= James Wilson (horse trainer) =

James "Old Jim" Wilson (26 December 1828 – November 1917) was a racehorse trainer in Victoria, Australia, founder of the historic St Albans Stud in Geelong, and trainer of the 1873 Melbourne Cup winner Don Juan and 1876 winner Briseis.
His older son James Wilson, Jr. (c. 1856 – 16 November 1935) captained the Geelong Football Club and as "Young Jim Wilson" trained 1899 Cup winner Merriwee. His younger son William Wilson (c. 1859 – 3 May 1890) was the jockey who rode Don Juan to victory in the 1873 Cup.

==History==
Wilson was born in Yorkshire and emigrated to Victoria in 1845, and was for a while engaged at Deep Creek, looking after a horse named Paul Jones. He moved to the Hamilton district, where he was involved in horseracing, and won the Great Western Steeplechase in 1859 and 1860.
He brought Musidora and Ebor to Melbourne in 1862, and ran them in the 1862 Melbourne Cup, Musidora coming second to Archer. She also ran in the Melbourne Cups of 1864, 1865 and 1866, and was the dam of Briseis. Ebor was owned by Captain Lyons who raced as "J. C. James"; Wilson took her to Adelaide, where she won the 1865 Adelaide Cup.
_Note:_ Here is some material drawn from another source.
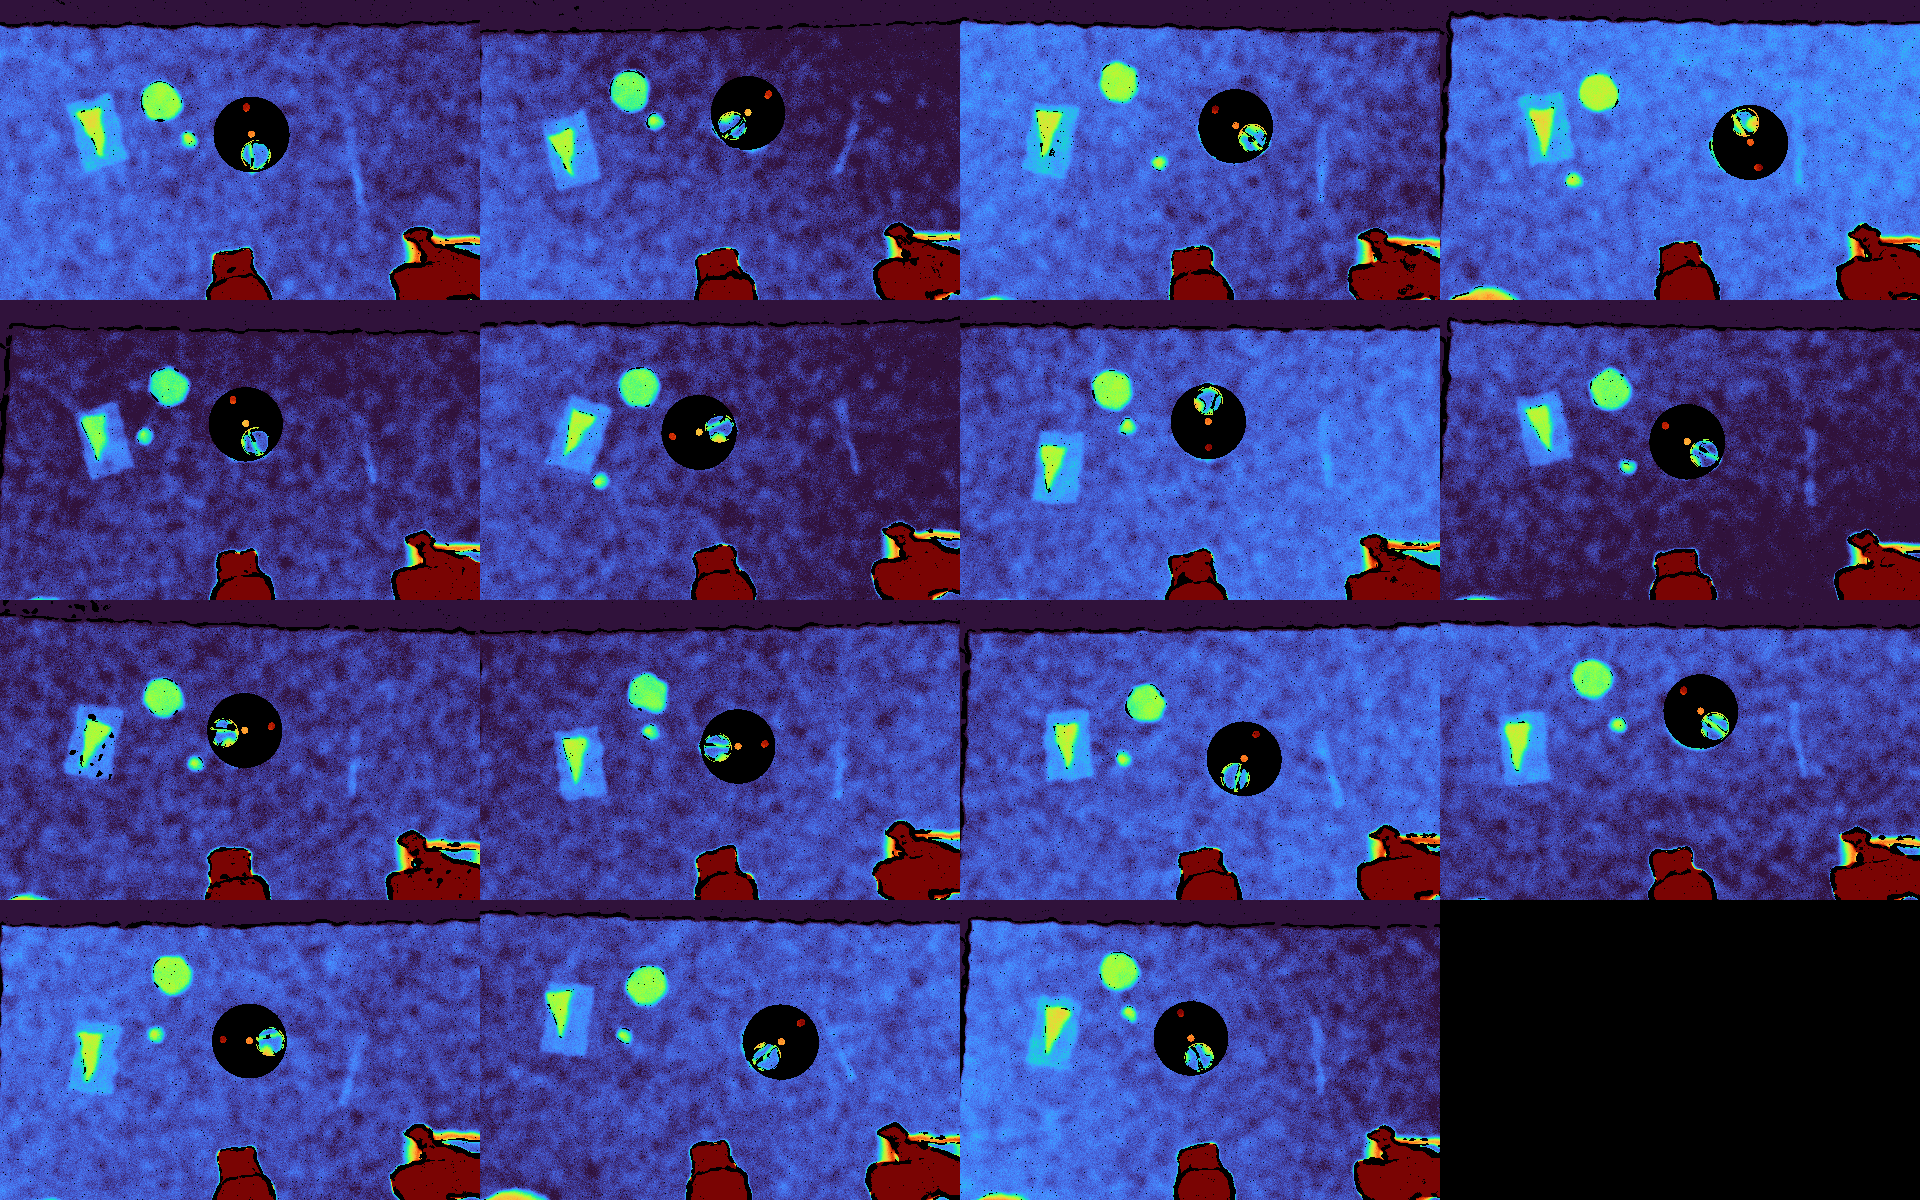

He trained Lapdog for J. Gilbert which ran a close second to Nimblefoot in the 1870 Melbourne Cup. He had another close second the following year with Romula for Joe "Leviathan" "King of the Ring" Thompson.

Wilson and Adam Lindsay Gordon were great friends, but in the saddle serious rivals in cross-country races in the Western Districts of Victoria. When Gordon gave up racing he gave his last saddle to Wilson's son James Wilson, Jr.

In 1872 Wilson founded St. Albans stud at Breakwater, a suburb of Geelong and the (now heritage-listed) homestead designed by James T. Conlan in the neighbouring suburb of Whittington was completed the following year. Within a few years He had made it the best known stable in Australia.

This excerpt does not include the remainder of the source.